However, from a practical point of view, it is difficult to introduce
bubbles into viscous or viscoelastic fluids and to produce large volumes
of hydrogel foams. In the present article, we investigate the foaming
process of poly(vinyl alcohol) (PVA)/borax transient hydrogels, where
PVA chains reversibly bind to borax molecules. In a previous article,
we showed that foams obtained with PVA/borax mixtures are highly stable
because of both high interfacial and bulk viscosities and can be used
to quickly absorb liquids, which make them suitable for detergency
or decontamination processes. To produce these foams, we use a two-step
foaming process which consists in first shearing a PVA solution to
obtain a PVA foam and second adding borax to the PVA foam under continuous
shearing. The obtained PVA/borax foams are stable for weeks. In this
study, we observe a shear-induced collapse of the foams for formulations
containing a low borax/PVA ratio, whereas they remain stable under
shear for high PVA/borax ratios. Using scaling arguments, we find
that the shear-induced collapse of the foams and bubbles is obtained
below a critical ratio, NE/NB = 15, of the number of entanglements per chain, NE, and the number of borax per chain, NB. Rheology measurements show that the samples
present a shear-thickening behavior that increases with the borax
concentration. We suggest that during the foaming process when the
shearing rate is of the order of 100 s–1, the viscosity
of these samples diverges, leading to a viscous to fragile transition.

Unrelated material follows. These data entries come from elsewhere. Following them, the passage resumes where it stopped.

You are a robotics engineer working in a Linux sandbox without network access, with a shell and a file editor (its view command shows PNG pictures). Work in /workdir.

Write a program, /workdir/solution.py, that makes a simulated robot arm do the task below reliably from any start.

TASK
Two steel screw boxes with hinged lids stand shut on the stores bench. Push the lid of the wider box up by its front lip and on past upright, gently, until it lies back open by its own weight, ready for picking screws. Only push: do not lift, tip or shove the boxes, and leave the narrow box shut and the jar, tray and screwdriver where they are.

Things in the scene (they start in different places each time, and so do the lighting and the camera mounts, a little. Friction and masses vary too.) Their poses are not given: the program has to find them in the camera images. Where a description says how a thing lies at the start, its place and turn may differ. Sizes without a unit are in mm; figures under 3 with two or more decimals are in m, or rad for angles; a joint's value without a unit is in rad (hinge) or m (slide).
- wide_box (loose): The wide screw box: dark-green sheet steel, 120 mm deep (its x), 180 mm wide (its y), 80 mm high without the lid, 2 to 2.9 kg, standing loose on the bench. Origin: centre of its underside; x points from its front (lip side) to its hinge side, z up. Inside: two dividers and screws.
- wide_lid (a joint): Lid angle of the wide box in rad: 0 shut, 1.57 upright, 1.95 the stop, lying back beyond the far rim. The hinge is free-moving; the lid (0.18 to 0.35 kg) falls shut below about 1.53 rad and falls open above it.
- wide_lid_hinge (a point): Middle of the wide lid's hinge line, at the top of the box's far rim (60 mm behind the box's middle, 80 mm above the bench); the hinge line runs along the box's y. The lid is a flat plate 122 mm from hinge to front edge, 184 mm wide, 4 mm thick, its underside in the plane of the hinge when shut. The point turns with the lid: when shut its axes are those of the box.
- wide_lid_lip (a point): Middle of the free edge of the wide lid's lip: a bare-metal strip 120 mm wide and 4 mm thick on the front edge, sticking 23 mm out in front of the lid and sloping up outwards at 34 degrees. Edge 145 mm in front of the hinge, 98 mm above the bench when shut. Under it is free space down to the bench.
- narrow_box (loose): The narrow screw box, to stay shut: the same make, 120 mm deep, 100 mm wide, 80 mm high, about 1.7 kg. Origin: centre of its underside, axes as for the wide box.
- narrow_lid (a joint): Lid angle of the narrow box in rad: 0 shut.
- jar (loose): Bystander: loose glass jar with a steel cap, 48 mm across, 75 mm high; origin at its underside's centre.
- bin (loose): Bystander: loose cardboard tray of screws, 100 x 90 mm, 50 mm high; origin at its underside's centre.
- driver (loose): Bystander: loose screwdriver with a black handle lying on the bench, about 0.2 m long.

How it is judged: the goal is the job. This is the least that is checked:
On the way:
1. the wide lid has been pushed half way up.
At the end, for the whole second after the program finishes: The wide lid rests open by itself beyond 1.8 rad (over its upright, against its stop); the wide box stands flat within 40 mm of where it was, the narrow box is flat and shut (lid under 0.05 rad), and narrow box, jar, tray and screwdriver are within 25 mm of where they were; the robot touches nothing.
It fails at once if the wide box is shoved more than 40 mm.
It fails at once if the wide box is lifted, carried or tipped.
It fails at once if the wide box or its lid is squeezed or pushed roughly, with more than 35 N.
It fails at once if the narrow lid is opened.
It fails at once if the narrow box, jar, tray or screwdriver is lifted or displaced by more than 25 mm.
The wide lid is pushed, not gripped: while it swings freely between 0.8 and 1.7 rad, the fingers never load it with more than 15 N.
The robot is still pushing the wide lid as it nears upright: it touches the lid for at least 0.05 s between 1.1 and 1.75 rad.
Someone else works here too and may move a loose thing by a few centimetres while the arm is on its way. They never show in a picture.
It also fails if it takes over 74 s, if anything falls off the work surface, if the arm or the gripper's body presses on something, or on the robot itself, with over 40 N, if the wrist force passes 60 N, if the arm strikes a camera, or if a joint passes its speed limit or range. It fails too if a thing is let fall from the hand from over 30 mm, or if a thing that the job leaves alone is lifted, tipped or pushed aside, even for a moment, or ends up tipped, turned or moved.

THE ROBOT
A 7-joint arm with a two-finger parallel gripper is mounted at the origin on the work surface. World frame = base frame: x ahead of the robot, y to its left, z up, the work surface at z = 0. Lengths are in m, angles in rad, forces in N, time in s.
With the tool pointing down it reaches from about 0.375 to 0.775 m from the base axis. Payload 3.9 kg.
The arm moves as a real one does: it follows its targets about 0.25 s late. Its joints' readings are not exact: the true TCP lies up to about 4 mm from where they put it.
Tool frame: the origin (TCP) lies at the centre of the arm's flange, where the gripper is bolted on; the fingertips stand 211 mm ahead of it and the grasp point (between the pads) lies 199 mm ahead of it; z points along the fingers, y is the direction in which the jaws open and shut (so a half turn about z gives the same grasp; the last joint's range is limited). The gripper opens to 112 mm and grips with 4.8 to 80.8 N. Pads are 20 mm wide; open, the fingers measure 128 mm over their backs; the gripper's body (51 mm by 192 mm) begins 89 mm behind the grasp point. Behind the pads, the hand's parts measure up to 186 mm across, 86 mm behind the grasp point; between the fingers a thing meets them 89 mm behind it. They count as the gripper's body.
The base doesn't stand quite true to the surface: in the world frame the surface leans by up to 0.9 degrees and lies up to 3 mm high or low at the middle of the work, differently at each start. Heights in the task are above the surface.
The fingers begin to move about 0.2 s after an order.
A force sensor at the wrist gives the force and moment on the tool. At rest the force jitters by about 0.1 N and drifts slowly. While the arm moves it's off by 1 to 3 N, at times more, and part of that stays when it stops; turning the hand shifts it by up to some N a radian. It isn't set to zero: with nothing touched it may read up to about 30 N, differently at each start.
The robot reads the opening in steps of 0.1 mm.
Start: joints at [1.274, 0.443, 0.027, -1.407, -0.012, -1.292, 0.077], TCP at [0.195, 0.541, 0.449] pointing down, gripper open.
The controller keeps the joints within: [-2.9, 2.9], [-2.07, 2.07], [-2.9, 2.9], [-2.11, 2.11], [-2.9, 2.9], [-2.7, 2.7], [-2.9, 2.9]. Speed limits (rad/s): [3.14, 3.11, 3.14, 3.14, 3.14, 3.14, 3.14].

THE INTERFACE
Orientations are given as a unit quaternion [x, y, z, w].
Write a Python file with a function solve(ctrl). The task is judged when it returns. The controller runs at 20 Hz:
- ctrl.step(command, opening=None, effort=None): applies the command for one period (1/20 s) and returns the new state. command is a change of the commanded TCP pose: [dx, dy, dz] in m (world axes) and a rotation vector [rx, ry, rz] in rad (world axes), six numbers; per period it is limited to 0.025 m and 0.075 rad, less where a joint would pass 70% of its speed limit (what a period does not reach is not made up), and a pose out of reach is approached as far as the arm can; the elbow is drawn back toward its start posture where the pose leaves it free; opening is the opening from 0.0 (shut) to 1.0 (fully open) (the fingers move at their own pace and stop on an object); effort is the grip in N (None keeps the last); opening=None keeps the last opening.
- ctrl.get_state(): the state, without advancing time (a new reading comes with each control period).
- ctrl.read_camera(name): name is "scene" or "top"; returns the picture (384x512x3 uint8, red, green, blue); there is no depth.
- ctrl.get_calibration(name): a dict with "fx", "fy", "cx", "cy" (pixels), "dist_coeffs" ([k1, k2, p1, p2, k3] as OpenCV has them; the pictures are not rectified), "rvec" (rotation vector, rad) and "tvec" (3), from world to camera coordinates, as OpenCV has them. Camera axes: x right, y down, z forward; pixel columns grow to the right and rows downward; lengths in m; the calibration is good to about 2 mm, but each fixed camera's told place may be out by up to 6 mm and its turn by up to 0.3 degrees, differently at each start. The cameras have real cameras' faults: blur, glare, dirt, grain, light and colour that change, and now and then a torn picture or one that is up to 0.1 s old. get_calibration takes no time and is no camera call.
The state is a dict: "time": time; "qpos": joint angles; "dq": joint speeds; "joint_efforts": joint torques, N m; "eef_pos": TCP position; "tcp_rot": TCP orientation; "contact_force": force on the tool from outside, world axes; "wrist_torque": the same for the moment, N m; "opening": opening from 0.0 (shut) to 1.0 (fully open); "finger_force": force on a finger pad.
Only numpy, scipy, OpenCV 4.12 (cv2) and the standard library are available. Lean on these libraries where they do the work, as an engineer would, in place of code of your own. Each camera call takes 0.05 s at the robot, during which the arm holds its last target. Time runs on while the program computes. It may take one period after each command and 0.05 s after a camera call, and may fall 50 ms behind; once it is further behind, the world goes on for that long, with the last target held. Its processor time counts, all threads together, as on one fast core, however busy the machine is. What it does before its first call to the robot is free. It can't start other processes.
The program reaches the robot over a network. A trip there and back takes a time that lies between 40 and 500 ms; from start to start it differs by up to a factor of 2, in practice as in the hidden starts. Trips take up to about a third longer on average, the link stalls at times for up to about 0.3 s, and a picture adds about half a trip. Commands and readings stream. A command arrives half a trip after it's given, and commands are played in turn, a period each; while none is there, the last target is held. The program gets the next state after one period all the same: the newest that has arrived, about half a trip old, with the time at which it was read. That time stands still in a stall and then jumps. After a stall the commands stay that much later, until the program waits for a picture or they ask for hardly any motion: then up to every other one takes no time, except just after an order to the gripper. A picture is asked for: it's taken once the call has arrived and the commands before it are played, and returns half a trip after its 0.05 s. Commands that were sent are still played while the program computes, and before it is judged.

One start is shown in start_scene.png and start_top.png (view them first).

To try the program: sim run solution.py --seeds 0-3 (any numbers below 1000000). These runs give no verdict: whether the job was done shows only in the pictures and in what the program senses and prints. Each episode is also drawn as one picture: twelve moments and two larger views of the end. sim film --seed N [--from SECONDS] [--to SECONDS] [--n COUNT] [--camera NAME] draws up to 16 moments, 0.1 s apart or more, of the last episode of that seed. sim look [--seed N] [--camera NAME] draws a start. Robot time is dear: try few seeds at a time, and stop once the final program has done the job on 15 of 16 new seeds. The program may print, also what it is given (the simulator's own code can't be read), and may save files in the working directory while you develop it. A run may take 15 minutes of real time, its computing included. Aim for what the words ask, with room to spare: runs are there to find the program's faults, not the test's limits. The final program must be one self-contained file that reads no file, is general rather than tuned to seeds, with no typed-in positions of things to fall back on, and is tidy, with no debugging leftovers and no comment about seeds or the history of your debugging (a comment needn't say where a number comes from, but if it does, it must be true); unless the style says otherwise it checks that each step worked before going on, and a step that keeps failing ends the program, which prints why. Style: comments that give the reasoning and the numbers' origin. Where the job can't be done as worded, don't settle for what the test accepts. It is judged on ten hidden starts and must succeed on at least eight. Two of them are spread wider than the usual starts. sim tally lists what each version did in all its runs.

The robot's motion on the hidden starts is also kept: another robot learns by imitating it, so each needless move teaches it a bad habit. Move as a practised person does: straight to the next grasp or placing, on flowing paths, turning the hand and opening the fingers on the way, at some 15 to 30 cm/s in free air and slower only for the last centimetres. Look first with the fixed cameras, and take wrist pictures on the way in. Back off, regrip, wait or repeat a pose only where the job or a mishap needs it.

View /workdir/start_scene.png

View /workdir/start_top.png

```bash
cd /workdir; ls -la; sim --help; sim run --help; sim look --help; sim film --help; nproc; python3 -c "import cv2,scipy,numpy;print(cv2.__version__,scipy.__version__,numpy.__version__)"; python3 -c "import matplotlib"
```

To mimic the fast stretching of the PVA/borax thin films during the
foaming process, we study the stretching of individual PVA/borax catenoid-shaped
thin films at high stretching rates. We observe that the films containing
low PVA/borax ratios do not minimize their surface area unlike what
is theoretically expected for standard surfactant films. Moreover,
the films tend to be unstable and fracture because the PVA/borax network
does not have time to rearrange and relax stresses for high stretching
rates.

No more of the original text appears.